Another former corporal, who served on the frontline during Operation Telic - the codename for the British operation in Iraq - but has since left the army, said: "It's terrible that it's happening. I don't think Britain should have signed it [the International Criminal Court Act 2001] in the first place. The Americans are exempt from it. This is just putting British soldiers' lives at risk.
 
"I think the fact that these lads are getting prosecuted and it could happen to any other British soldier is wrong. If all this was happening 60 years ago, where would we be now? In the present climate it adds more fuel to the fire for these terrorists in Iraq."
 
Another former soldier, who served in Iraq with the Household Cavalry for six months, said: "You are out there to do the job.

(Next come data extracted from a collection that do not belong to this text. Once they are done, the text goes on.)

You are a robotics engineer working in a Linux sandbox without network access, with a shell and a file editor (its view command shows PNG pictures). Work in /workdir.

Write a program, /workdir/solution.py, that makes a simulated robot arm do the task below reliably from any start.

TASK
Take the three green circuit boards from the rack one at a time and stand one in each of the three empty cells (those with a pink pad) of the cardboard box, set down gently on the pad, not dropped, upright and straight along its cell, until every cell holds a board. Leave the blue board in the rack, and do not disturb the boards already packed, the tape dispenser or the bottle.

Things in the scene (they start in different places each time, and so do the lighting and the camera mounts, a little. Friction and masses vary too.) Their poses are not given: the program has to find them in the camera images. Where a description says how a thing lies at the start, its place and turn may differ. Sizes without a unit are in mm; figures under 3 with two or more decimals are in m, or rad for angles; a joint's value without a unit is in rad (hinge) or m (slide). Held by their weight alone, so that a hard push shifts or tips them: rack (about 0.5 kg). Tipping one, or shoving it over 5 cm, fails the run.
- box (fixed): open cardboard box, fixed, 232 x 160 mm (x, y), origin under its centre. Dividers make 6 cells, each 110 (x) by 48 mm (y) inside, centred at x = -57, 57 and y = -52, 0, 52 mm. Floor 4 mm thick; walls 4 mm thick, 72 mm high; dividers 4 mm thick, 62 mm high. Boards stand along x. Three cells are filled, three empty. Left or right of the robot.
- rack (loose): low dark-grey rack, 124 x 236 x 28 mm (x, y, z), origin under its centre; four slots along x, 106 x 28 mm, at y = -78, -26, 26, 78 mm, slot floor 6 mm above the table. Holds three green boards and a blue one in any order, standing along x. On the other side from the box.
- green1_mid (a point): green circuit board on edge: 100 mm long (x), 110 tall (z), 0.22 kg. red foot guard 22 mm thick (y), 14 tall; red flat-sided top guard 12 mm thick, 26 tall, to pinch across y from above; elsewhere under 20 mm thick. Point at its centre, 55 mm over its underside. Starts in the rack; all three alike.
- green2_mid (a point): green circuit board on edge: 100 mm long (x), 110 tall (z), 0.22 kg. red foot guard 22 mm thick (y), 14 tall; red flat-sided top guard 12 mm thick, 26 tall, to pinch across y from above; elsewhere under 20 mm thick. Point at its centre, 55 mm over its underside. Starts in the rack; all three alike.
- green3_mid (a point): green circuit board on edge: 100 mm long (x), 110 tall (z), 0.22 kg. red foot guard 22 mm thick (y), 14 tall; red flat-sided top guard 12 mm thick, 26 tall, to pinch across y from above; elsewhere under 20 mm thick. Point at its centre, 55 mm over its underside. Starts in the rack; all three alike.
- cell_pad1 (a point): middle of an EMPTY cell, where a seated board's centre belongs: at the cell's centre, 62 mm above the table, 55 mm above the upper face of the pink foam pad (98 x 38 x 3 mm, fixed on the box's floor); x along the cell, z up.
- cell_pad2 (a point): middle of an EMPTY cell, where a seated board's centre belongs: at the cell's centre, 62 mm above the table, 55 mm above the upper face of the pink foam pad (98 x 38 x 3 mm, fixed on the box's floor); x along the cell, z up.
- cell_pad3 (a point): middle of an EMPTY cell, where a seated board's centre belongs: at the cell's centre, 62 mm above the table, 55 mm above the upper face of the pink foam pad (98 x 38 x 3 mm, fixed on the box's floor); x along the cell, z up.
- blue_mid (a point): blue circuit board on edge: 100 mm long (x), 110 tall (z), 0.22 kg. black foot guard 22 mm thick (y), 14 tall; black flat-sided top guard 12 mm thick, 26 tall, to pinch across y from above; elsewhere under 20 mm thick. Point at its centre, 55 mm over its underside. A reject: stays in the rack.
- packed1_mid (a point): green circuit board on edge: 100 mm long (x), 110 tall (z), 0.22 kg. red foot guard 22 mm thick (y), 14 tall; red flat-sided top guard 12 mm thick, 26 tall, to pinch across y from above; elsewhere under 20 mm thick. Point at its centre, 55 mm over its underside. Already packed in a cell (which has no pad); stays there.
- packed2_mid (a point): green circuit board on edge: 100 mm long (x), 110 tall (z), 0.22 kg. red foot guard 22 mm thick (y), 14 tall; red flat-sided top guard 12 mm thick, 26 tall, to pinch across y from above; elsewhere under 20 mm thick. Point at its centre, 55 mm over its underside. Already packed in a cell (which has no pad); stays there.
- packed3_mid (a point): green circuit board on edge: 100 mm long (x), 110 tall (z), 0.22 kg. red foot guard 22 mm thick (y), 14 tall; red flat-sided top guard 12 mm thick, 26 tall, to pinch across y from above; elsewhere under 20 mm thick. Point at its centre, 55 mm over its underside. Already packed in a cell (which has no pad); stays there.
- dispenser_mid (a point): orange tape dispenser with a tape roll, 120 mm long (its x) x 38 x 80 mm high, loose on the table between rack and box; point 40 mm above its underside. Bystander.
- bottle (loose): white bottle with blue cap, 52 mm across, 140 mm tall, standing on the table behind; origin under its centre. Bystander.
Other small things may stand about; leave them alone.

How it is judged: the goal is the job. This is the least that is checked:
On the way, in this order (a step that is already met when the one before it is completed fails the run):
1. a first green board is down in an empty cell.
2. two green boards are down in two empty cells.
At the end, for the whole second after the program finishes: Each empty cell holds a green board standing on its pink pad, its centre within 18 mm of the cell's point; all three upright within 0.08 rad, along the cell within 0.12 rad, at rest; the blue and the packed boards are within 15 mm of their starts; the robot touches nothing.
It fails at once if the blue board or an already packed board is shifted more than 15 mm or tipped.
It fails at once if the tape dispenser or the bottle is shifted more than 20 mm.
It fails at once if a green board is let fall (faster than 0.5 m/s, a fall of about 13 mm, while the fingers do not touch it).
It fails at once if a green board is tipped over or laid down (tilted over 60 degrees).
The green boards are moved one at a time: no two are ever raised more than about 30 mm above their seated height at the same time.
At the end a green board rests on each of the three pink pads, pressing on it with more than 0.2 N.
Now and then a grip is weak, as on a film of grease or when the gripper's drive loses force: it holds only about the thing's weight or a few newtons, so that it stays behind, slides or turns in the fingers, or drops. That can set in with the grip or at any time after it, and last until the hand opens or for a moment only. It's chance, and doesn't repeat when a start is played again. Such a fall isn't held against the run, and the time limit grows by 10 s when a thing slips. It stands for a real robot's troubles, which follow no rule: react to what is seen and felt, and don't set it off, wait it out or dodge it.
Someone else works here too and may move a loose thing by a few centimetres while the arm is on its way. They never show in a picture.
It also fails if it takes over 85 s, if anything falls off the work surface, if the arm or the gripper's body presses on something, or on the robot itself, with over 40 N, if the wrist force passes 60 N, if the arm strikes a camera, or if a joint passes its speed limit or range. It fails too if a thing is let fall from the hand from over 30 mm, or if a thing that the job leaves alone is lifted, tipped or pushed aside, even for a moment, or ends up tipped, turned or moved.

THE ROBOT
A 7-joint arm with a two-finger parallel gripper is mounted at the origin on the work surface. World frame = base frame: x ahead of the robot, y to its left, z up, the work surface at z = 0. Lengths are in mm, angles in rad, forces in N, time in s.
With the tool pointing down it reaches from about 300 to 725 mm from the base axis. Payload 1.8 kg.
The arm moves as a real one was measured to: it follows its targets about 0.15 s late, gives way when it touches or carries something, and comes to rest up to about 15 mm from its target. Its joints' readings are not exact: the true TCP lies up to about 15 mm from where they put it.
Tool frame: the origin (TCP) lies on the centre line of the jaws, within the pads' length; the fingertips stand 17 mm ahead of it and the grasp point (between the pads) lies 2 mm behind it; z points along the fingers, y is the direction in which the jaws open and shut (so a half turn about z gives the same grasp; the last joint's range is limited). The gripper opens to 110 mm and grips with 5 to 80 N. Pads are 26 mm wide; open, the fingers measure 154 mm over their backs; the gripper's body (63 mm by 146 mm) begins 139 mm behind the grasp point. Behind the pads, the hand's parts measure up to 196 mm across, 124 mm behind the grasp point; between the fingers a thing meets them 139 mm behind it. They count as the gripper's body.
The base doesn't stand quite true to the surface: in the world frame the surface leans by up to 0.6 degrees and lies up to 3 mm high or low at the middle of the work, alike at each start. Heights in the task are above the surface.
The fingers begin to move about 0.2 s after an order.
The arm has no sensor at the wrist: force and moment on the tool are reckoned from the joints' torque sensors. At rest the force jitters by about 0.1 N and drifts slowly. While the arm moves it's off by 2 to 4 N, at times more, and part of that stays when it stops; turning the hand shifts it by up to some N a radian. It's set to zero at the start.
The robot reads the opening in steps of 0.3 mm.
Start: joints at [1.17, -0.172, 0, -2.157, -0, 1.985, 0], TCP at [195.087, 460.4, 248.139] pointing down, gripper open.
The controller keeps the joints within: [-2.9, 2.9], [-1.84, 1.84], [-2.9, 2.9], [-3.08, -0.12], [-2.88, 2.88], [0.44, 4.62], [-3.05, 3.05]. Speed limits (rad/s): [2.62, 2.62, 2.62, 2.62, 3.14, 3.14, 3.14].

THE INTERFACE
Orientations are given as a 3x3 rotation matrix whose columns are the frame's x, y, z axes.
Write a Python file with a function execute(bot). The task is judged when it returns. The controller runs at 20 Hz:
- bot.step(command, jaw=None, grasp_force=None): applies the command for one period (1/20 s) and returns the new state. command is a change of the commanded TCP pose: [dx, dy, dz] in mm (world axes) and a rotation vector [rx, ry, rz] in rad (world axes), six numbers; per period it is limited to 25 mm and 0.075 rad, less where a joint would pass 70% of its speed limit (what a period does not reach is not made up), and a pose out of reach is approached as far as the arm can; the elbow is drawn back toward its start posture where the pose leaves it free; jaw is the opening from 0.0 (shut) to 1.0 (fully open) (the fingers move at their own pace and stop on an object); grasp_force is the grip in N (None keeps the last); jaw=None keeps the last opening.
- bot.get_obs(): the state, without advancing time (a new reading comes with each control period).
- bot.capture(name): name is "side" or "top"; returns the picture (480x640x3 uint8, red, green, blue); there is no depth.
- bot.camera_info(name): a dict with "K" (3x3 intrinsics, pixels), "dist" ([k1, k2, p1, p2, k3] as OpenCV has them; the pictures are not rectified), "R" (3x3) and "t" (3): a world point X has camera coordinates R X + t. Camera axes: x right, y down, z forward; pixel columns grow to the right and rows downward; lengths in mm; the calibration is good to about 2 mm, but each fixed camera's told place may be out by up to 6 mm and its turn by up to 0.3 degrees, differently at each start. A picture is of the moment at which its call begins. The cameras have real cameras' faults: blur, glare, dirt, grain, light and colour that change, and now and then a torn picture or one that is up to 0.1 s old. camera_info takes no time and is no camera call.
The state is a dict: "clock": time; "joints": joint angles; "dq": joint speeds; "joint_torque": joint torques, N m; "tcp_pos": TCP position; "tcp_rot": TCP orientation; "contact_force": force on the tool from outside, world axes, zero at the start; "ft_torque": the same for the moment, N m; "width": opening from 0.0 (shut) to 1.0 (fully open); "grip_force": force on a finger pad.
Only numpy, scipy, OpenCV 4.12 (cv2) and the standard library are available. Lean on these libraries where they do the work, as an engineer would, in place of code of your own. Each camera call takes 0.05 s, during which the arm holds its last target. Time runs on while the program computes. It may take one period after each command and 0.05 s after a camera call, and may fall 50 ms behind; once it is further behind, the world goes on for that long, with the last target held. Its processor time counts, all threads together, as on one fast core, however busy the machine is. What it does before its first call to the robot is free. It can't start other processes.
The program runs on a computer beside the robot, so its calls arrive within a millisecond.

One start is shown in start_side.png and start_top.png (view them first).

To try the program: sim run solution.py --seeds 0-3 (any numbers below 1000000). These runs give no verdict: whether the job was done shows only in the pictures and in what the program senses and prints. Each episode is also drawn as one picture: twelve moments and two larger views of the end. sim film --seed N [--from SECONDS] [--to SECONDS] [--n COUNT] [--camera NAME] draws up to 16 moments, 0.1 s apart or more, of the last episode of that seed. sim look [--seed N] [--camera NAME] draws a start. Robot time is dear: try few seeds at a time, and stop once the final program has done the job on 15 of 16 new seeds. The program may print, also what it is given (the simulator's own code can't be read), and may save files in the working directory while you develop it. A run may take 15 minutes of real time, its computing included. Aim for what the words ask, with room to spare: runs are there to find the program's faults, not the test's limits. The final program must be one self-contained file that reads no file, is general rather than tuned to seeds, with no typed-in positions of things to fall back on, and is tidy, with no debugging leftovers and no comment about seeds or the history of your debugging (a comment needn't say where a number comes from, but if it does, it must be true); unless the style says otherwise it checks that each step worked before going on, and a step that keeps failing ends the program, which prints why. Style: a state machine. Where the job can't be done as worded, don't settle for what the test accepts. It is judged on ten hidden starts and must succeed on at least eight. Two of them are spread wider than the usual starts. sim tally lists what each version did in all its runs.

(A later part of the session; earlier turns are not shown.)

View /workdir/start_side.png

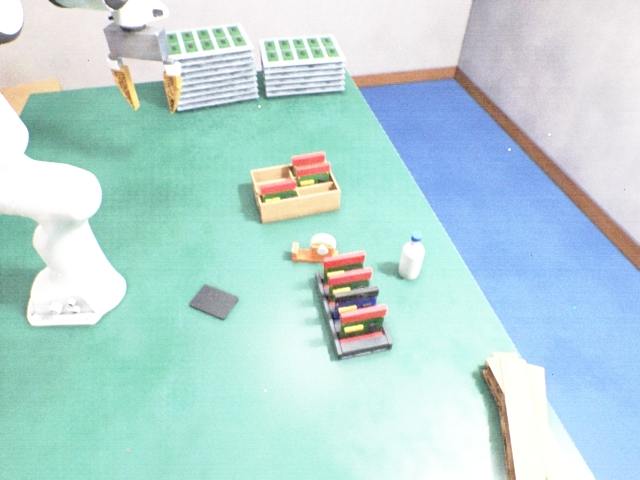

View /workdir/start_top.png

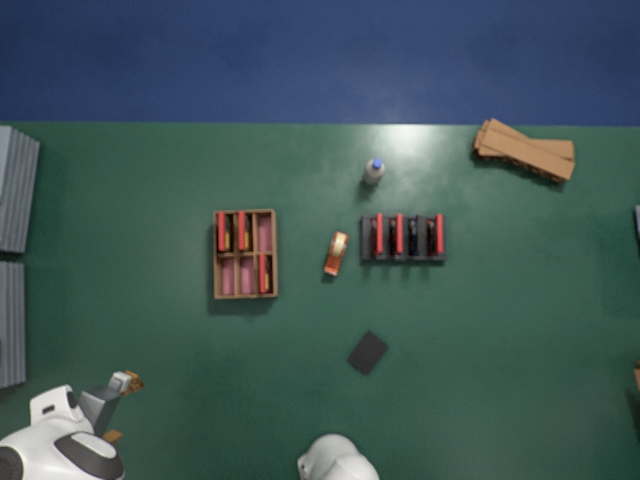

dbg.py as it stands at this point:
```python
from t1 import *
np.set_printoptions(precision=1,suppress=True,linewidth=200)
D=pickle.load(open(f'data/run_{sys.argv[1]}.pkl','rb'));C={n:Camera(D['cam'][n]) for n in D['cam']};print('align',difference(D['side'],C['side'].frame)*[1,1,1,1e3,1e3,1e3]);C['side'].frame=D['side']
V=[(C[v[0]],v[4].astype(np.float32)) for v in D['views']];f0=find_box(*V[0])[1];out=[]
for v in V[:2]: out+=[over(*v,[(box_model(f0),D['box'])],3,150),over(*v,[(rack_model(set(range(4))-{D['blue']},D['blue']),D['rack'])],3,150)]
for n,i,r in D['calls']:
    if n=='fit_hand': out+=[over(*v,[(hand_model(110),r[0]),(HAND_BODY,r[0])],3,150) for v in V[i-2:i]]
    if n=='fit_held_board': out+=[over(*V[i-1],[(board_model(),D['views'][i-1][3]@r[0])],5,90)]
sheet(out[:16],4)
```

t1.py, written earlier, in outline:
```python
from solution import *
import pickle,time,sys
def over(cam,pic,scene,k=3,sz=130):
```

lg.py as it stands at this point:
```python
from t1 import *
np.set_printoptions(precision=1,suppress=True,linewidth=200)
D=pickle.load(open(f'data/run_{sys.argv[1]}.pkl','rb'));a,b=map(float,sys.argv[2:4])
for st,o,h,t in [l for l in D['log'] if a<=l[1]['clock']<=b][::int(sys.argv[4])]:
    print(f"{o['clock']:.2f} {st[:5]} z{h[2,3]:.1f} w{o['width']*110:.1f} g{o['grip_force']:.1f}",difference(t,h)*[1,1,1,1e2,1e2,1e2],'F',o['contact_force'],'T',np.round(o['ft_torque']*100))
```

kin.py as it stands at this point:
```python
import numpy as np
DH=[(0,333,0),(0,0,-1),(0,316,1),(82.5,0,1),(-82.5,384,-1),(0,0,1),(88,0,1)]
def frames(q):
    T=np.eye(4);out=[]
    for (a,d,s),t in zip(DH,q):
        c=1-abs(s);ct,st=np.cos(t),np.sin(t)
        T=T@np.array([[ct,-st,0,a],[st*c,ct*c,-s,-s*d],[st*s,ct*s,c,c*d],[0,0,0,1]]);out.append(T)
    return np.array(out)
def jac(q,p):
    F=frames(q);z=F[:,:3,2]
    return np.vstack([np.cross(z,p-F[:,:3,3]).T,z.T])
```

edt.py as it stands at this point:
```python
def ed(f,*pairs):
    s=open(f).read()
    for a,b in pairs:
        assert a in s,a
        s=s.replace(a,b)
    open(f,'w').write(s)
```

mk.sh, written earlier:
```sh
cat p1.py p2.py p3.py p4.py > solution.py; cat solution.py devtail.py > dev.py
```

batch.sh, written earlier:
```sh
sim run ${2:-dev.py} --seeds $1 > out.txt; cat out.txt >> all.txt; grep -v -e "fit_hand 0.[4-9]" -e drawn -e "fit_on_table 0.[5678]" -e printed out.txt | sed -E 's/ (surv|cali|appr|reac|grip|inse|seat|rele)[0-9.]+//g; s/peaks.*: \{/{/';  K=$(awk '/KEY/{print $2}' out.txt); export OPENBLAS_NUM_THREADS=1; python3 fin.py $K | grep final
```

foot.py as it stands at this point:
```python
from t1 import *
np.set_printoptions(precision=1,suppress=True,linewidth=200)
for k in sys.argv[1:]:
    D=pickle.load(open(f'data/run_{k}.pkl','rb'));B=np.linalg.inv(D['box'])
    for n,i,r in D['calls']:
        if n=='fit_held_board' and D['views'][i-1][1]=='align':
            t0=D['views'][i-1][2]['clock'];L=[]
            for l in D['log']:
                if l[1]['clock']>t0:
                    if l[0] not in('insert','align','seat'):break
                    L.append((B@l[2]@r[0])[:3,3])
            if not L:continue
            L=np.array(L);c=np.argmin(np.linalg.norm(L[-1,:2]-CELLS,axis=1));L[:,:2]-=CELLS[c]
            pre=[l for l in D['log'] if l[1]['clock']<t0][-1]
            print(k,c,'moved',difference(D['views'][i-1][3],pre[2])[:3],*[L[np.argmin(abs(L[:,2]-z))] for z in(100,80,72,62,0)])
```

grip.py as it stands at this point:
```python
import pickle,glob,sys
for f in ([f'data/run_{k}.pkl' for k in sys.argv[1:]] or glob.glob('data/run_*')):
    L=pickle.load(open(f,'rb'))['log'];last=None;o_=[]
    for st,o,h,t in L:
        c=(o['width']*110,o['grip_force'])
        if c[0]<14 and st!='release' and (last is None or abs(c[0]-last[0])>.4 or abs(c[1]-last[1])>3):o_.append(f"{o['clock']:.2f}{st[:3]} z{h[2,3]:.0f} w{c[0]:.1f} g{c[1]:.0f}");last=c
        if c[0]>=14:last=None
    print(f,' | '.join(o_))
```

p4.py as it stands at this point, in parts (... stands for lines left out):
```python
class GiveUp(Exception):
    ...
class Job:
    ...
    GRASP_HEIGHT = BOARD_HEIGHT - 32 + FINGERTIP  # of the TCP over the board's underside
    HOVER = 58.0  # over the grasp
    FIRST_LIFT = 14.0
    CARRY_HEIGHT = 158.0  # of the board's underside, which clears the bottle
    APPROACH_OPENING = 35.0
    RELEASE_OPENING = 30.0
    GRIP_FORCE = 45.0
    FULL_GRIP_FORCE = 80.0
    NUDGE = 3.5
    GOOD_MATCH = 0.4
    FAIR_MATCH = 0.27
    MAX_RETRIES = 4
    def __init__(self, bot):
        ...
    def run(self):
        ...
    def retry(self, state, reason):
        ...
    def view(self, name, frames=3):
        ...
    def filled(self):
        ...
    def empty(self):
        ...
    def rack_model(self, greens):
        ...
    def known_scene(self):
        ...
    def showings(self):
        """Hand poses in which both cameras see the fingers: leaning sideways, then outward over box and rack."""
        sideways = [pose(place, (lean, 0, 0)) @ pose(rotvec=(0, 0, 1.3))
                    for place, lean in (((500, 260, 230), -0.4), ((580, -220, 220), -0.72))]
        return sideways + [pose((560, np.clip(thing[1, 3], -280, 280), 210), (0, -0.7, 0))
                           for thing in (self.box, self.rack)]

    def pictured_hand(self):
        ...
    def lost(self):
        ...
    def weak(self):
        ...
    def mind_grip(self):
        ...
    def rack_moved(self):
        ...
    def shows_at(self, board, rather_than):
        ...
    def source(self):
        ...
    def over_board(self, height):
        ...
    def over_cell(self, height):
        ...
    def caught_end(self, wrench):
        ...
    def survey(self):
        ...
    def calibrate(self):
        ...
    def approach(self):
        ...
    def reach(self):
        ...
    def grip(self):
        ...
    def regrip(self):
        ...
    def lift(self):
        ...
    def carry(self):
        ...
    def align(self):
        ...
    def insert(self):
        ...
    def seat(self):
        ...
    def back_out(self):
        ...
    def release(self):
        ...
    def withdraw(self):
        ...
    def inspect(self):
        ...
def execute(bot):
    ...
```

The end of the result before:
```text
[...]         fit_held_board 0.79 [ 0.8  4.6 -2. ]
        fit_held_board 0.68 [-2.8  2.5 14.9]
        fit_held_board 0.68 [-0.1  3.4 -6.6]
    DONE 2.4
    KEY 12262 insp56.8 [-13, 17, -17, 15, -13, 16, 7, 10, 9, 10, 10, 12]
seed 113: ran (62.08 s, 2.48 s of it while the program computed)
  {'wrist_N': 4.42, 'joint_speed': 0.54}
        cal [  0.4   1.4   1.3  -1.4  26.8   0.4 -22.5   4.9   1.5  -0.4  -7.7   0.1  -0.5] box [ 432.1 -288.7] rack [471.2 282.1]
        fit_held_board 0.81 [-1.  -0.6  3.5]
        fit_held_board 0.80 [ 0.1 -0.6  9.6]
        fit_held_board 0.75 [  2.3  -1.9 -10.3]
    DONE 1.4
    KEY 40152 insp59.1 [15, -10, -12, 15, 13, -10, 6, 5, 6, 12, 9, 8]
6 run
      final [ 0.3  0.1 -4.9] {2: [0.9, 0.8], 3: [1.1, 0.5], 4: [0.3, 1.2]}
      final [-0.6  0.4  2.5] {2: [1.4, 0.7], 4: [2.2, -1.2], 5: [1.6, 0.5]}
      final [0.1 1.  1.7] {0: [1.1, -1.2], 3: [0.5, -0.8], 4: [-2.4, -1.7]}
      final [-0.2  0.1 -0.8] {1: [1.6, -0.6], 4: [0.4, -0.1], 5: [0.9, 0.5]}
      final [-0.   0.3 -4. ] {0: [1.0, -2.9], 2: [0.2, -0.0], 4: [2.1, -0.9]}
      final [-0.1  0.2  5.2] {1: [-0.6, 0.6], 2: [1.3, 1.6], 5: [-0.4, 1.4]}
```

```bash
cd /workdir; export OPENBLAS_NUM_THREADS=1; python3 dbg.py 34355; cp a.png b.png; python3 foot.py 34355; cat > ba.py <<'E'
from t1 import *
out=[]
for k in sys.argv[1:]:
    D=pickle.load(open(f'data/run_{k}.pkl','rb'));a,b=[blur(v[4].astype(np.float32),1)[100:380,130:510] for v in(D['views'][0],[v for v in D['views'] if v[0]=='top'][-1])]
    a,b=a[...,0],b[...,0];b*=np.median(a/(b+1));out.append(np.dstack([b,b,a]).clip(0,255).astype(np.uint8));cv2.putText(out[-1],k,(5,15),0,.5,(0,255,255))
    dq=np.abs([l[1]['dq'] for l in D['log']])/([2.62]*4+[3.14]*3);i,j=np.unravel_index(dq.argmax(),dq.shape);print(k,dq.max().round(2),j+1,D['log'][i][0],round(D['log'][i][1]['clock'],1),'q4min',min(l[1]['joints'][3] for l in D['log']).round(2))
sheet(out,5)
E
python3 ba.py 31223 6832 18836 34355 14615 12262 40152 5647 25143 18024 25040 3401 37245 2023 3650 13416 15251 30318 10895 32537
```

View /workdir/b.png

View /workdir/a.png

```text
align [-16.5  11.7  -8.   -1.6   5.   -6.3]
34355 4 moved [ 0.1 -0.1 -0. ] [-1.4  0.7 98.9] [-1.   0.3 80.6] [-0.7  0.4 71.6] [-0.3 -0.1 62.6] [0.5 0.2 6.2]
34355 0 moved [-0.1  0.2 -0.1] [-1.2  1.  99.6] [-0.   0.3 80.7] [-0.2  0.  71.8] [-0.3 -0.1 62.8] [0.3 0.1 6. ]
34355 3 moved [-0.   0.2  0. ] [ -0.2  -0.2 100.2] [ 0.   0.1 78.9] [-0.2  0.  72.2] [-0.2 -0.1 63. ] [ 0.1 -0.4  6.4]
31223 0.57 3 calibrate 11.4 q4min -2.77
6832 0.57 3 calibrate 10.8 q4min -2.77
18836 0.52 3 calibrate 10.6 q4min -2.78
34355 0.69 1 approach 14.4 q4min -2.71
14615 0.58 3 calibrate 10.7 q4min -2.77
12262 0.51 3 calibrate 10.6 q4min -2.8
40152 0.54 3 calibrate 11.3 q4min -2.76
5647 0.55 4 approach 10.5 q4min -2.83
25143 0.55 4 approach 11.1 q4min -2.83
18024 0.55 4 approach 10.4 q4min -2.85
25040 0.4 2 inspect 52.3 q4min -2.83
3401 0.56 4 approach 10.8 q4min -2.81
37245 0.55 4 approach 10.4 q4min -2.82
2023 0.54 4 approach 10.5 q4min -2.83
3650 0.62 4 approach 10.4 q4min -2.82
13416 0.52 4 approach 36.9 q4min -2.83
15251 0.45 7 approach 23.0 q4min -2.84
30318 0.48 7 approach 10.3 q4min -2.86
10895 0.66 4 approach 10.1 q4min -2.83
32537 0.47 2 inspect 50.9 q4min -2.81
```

If you have got to start thinking about silly things that you might be prosecuted for, you're putting people's lives at risk.
 
"If you have got to think about that at a moment's notice, it is going to be you on the floor and not them. It is going to bring the morale of the British soldier down. That's when you will get people refusing to go out and soldier in Iraq. I would definitely consider not going out and doing it, especially if I thought I was going to be shot.
 
"The people that are sitting behind a desk that are putting these people through the court, they should really put themselves in the shoes of soldiers and see what he goes through in Iraq and other places like that. It's just constant pressure out there, never knowing when your next bit of rest is going to be. You're always worrying whether you are going to be bombed or shot at, you never know what's going to happen."